In 2012, the story was adapted for radio as an episode of The Classic Adventures of Sherlock Holmes, a series on the American radio show Imagination Theatre, with John Patrick Lowrie as Holmes and Lawrence Albert as Watson.

=== Television ===
In a 1993 televised adaptation of this case entitled The Last Vampyre, produced by Granada Television and starring Jeremy Brett as Sherlock Holmes, the case was altered. In the televised version, Holmes was called by the town vicar to investigate the death of the Ferguson baby, with the prime suspect being the newly arrived Mr. John Stockton, a man of eccentric behaviour descended from a local family rumoured to be vampires. During this investigation, it is revealed that Jack Ferguson, driven to delusions by the childhood accident which cost him the full use of his legs, has come to believe himself to be a vampire because of the power and fear such a creature inspires. He sees Stockton as a 'mentor' of sorts due to his seemingly vampire-like ability to charm women. The case concludes with Stockton dead in an accident; the villagers digging up Stockton's body and taking it to his family's old, burned-out house; Mrs. Ferguson's sucking blood from her maid's neck to remove poison introduced by Jack; Ferguson attempting to stake Stockton's corpse; and Jack throwing himself from the ruined Stockton house, believing he can fly as part of his delusion. When Holmes and Watson discuss the case as they wait for their train, Holmes suggests that the world may not be prepared for a report of this case.

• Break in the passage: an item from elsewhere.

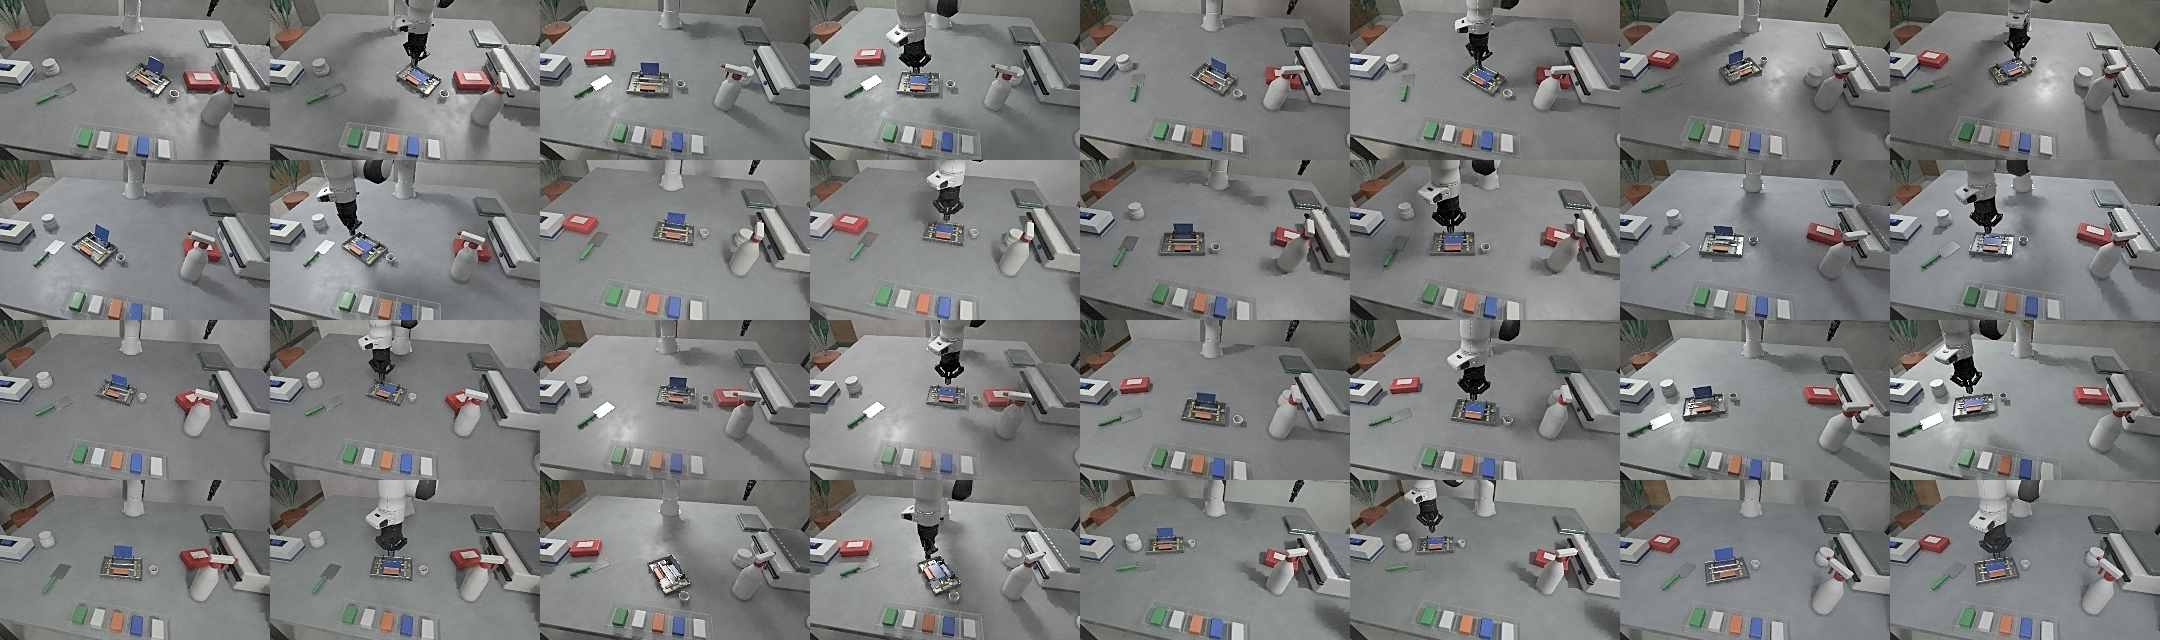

An episode of the animated television series Sherlock Holmes in the 22nd Century was based on the story. The episode, titled "The Adventure of the Sussex Vampire Lot", first aired in 1999. In this story, Holmes, Watson, Lestrade, and the Baker Street Irregulars investigated a vampire draining data from computers. Also after the vampire is the clone of Professor Moriarty and his creator Fenwick who seek to recruit it to his side. After Moriarty and Fenwick evaded arrest, it is revealed that the vampire is a hacker named Amanda Wheelwright who was interfering with Moriarty's data theft using a vampire holographic avatar and restoring the deleted data when Moriarty wasn't a threat to the data. Holmes persuades Lestrade to have Amanda do community service as Amanda tells Holmes to keep Moriarty out of her life.

The 2018 Japanese television drama Miss Sherlock adapted "The Adventure of the Sussex Vampire" in season 1, episode 4 "The Wakasugi Family", setting it in modern-day Japan. The episode is fairly faithful to the original, but includes a secondary antagonist motivated by revenge.

===Books===
It was adapted into one of the books of the Hong Kong children's book series The Great Detective Sherlock Holmes, as "The Mystery of the Vampire" (吸血鬼之謎). It is Book #13 of the original Chinese version, and book #4 of the English version.

The work was adapted a crossover between Young Miss Holmes and Dance in the Vampire Bund.